Chiedete un indirizzo e vi sarà dato. Cercate mettendovi in cammino per arrivarci e lo troverete. Bussate alla porta che corrisponde a quell'indirizzo che avete trovato e vi sarà aperto. Essendo espressione di una relazione tra persone, la preghiera è un cammino graduale.
vv. 11-12: Quale padre tra voi, se il figlio gli chiede un pesce, gli darà una serpe al posto del pesce? O se gli chiede un uovo, gli darà uno scorpione?
In questi versetti troviamo due similitudini per descrivere il comportamento del Padre nei confronti del Figlio e quindi quello di Dio riguardo a ogni discepolo che con fiducia domanda qualcosa. La fiducia in Dio è l'anima della preghiera. La relazione filiale con Dio è il senso stesso della preghiera. La fiducia in Dio è il modo che ha l’uomo di far proprio il dono di Dio e di viverlo in maniera interpersonale e libera.

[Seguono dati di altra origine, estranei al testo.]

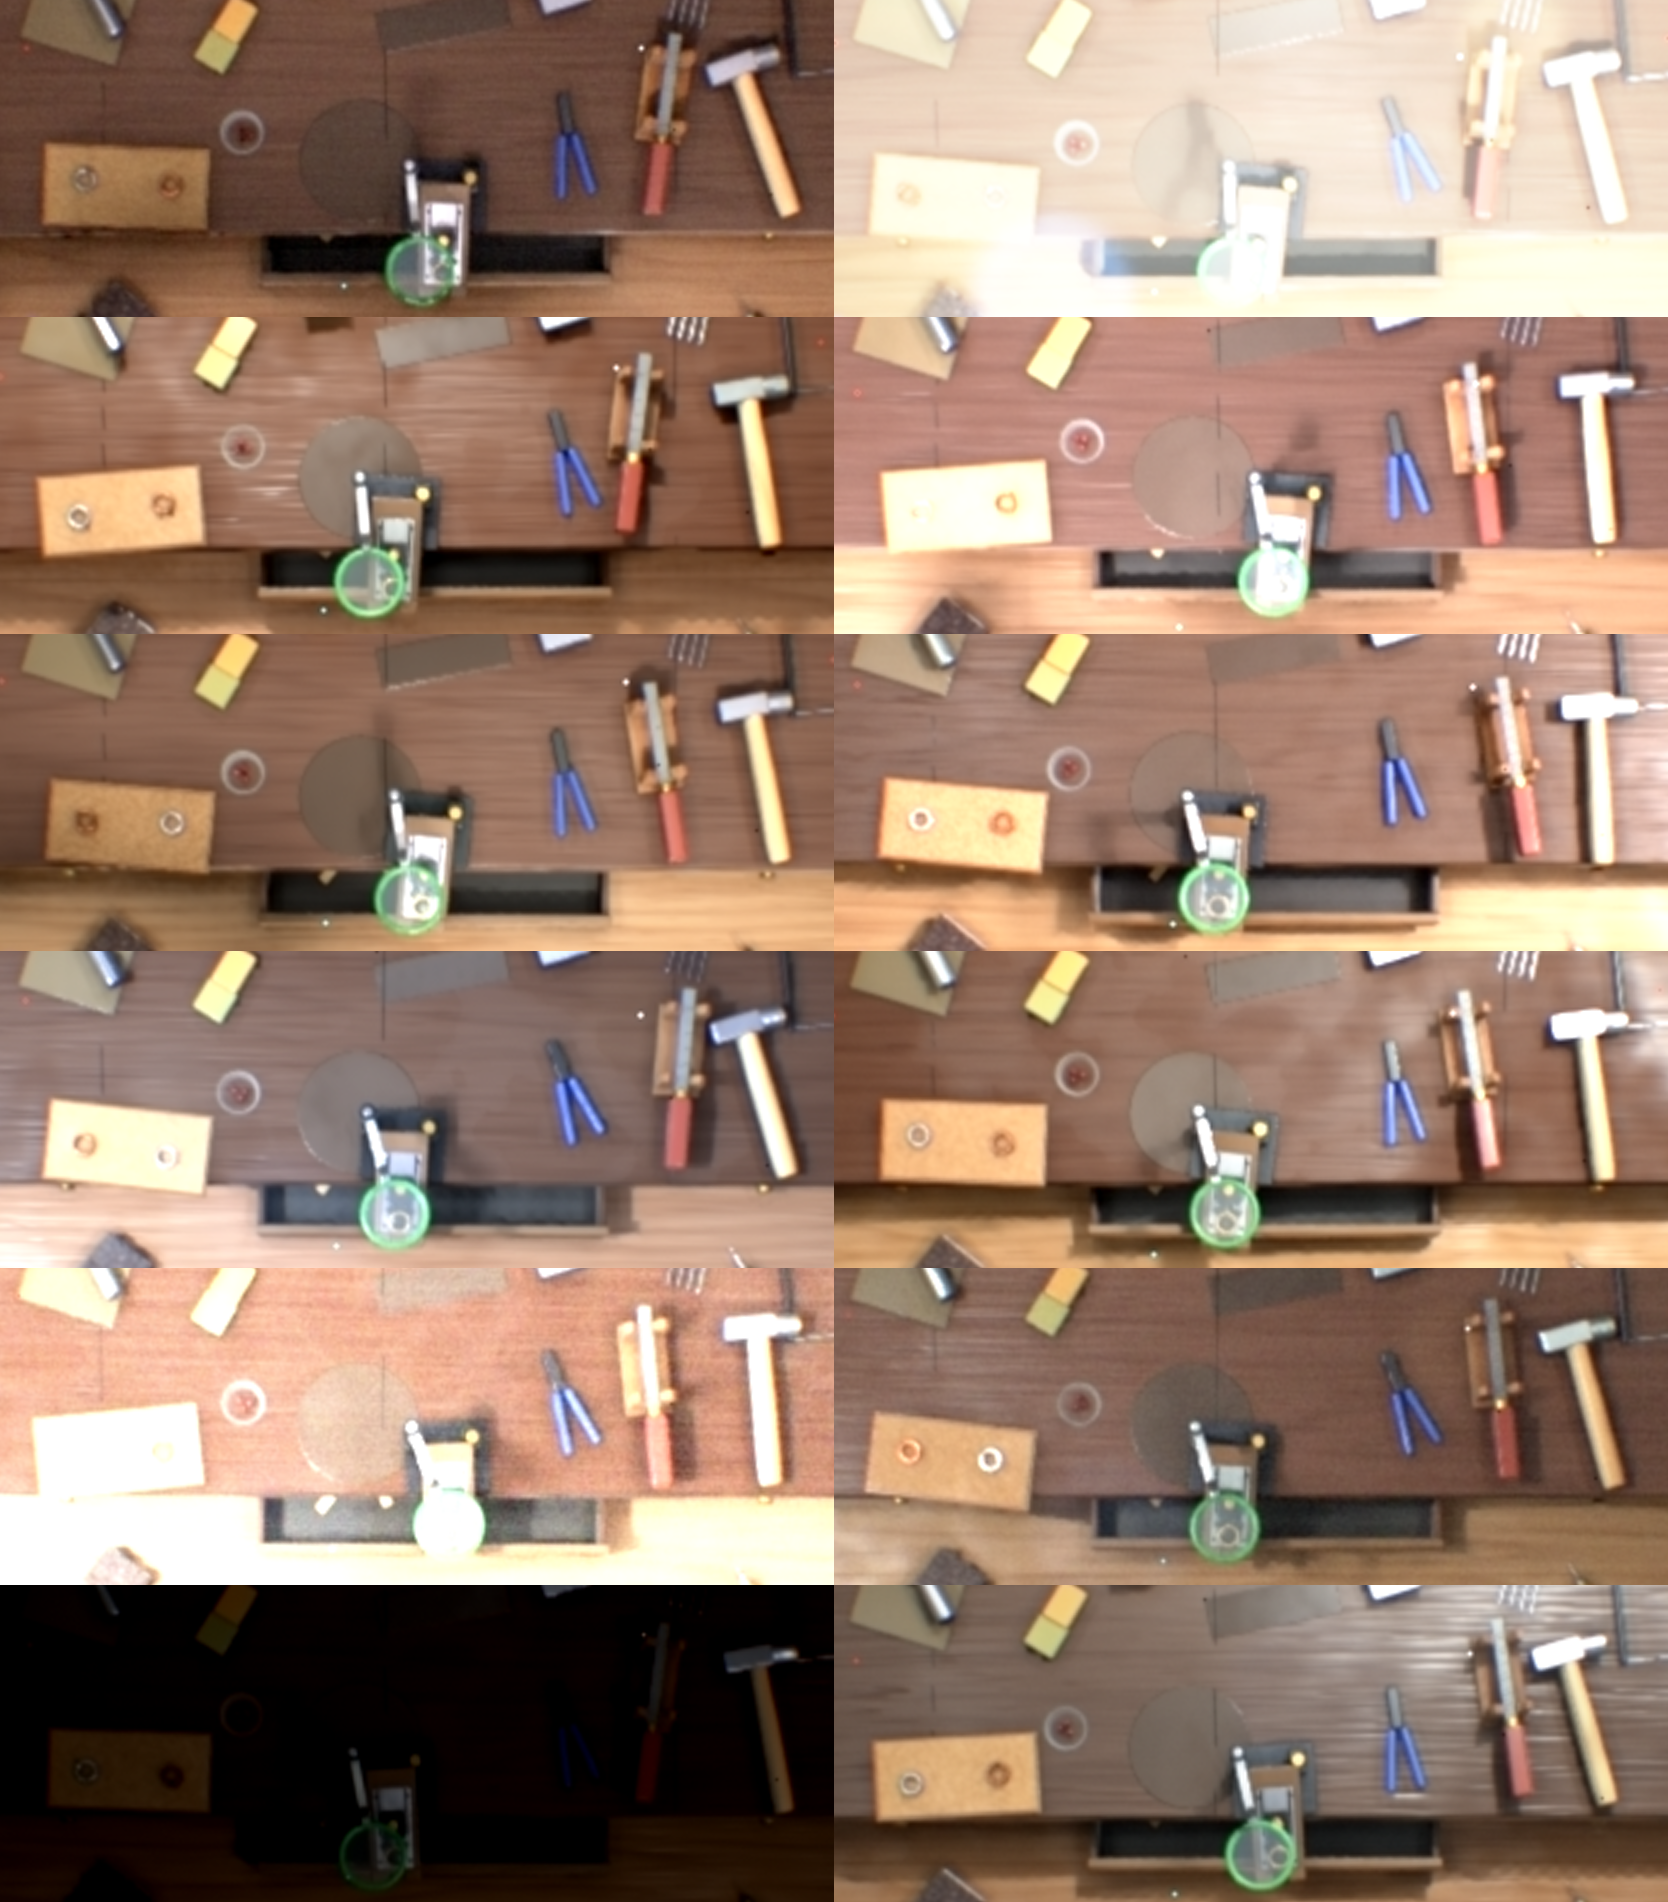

E d’altra parte la fiducia dell’uomo in Dio, è addirittura una partecipazione alla fedeltà stessa di Dio verso l’uomo.
v. 13: Se voi dunque, che siete cattivi, sapete dare cose buone ai vostri figli, quanto più il Padre vostro del cielo darà lo Spirito Santo a quelli che glielo chiedono!".
Questo versetto che chiude l’insegnamento sulla preghiera, vuole essere una conclusione di un ragionamento fino adesso fatto.
Anzitutto descrive noi come “cattivi” cioè “difettosi”, capaci di sapere dare cose buone, perfette ai propri figli così sarà di Dio Padre. Anzi Egli darà qualcosa di più: se stesso.
Infatti, Luca si distacca dalla lezione di Matteo e al posto delle “cose buone” mette lo “Spirito Santo”. Anche se può apparire in contrasto con il contenuto dei versetti precedenti, «esattamente questo è la preghiera: la preghiera è l'occasione per Dio di riversare il suo Spirito d'Amore nel tuo cuore... Ogni minuto trascorso in preghiera viene dall'eternità e vi fa ritorno» (Matta El Meskin). Egli infatti, ci dona la vita divina per cui possiamo chiamarlo davvero “Abbà” e avere quel pane, quell’amore che come siamo amati ci fa amare gli altri.
In questo dono di sé, lo Spirito Santo, abbiamo ogni bene: terreno e spirituale che ci permette di essere trasparenza di Cristo Gesù. Qui troviamo il frutto della preghiera, dell’Eucarestia che è la preghiera per eccellenza, dove l’uomo può conformare la sua vita nella vita divina.

Ci fermiamo in silenzio per accogliere la Parola nella vita. Lasciamo che anche il Silenzio sia dono perché l’incontro con la Parola sia largamente ricompensato

La Parola illumina la vita e la interpella
Desidero vivere la stessa spiritualità di Cristo Gesù?
La preghiera che valore ha nella mia vita? Quale spazio le dedico?  
Con quali sentimenti mi rivolgo a Dio nella preghiera: serenità e fiducia o distrazione e indifferenza?
Cosa chiedo quando prego: solo il pane o anche la capacità di fare la volontà di Dio, la gioia di accogliere il suo regno, la disponibilità a manifestare la santità del suo amore?

Pregare Rispondi a Dio con le sue stesse parole
Ti rendo grazie, Signore, con tutto il cuore:
hai ascoltato le parole della mia bocca.
Non agli dèi, ma a te voglio cantare,
mi prostro verso il tuo tempio santo.

Rendo grazie al tuo nome per il tuo amore e la tua fedeltà:
hai reso la tua promessa più grande del tuo nome.
Nel giorno in cui ti ho invocato, mi hai risposto,
hai accresciuto in me la forza.

Perché eccelso è il Signore, ma guarda verso l’umile;
il superbo invece lo riconosce da lontano.
Se cammino in mezzo al pericolo, tu mi ridoni vita;
contro la collera dei miei avversari stendi la tua mano.

La tua destra mi salva.
Il Signore farà tutto per me.
Signore, il tuo amore è per sempre:
non abbandonare l’opera delle tue mani. (Sal 137).

Contemplare-agire  L’incontro con l’infinito di Dio è impegno concreto nella quotidianità…
Lasciamo che lo Spirito Santo illumini la nostra vita. Mettiamoci alla presenza di Dio, non delle nostre idee su Dio; Dio è persona, le idee sono fantasie, per metterci a pregare e ricevere il suo amore da donare.